The massive rise in gas prices is another harsh reminder that Californians pay the highest gas taxes in the nation. But it’s also a reminder that the state’s roads and bridges don’t always perform or look like they’re some of the most expensive in the country.
In addition to the 18.4 cents a gallon federal fuel tax, California’s drivers pay 51.1 cents per gallon in state gas taxes, plus state and local sales taxes. And, unfortunately, those high taxes are not translating into smoother, less congested roads across Southern California and the rest of the state.

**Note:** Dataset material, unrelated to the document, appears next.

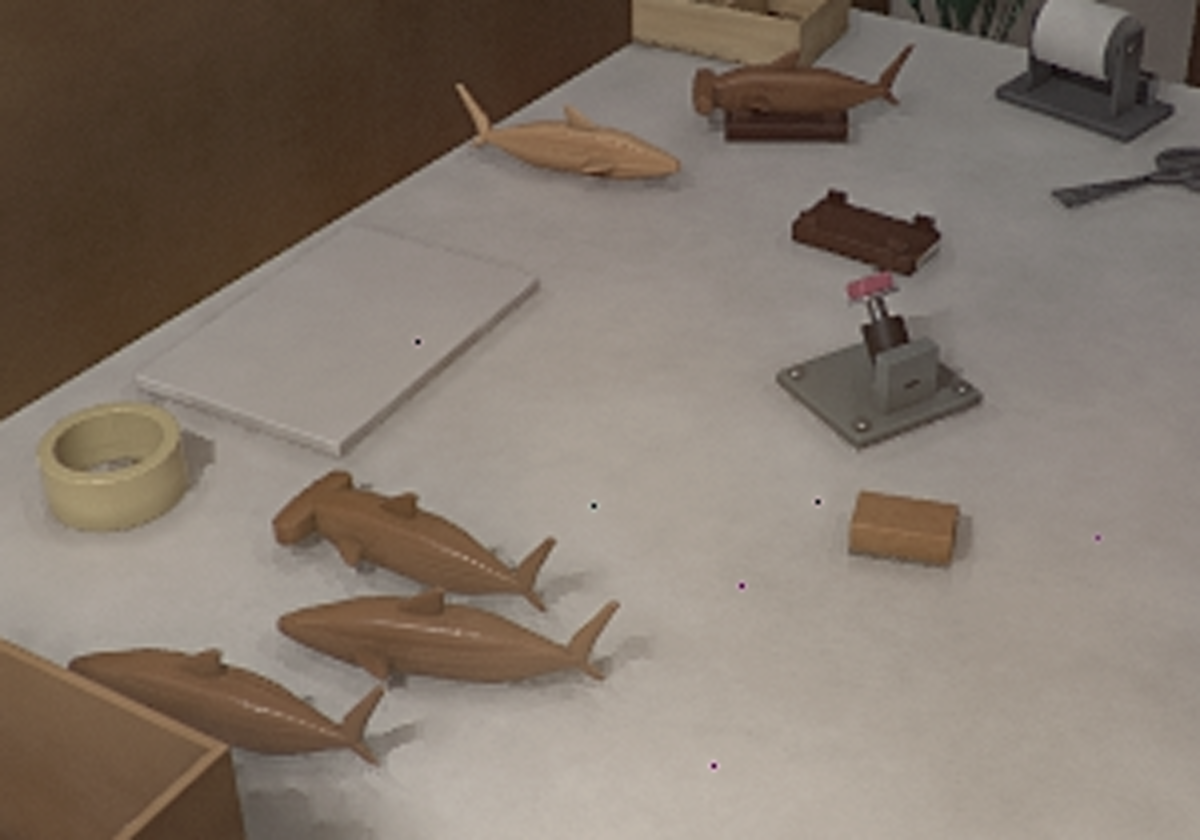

Reason Foundation’s Annual Highway Report shows California spent $206,924 per state-controlled mile of highway in 2019. The good news, at least relative to some other states: California now spends far less per mile than New Jersey, New York, Massachusetts, and Florida, among others. However, California’s per-mile spending is three times higher than that of Texas, which spends $75,153 per mile.
California ranks 45th out of 50 states in overall highway performance and cost-effectiveness, while Texas ranks 16th overall. And California’s ranking has worsened from 43rd overall in previous editions of the report. Part of the reason for the slide—California does not rank higher than average (25th) in any of the Annual Highway Report’s 13 categories. Put simply, when it comes to highways and bridges, the state does many things poorly and nothing particularly well.
For example, California ranks next to last, 49th, in urban arterial pavement condition, 44th in urban Interstate pavement condition, and 40th in rural Interstate pavement condition. By comparison, 8.08% of the pavement on California’s urban Interstates is in poor condition while just 3.43% of urban Interstate pavement in Texas is in poor condition—and Texas’ highway system is the largest in the country, with nearly four times the lane miles of California’s state-controlled highway system.
In safety and performance categories, California ranks 25th in overall fatality rate and 25th in structurally deficient bridges, with 6.97% of the state’s bridges deemed structurally deficient in 2020. In neighboring Nevada, just 1.28% of bridges were deficient and only 1.33% of Texas’ bridges were structurally deficient.
“California will receive $849.4 million this fiscal year – more than double the amount of any other state – and an estimated total of $4.2 billion over five years, to address highway bridge needs. Caltrans and local transportation agencies will target the funds to improve the nearly 1,500 bridges rated in ‘poor’ condition in the state,” Caltrans announced in January.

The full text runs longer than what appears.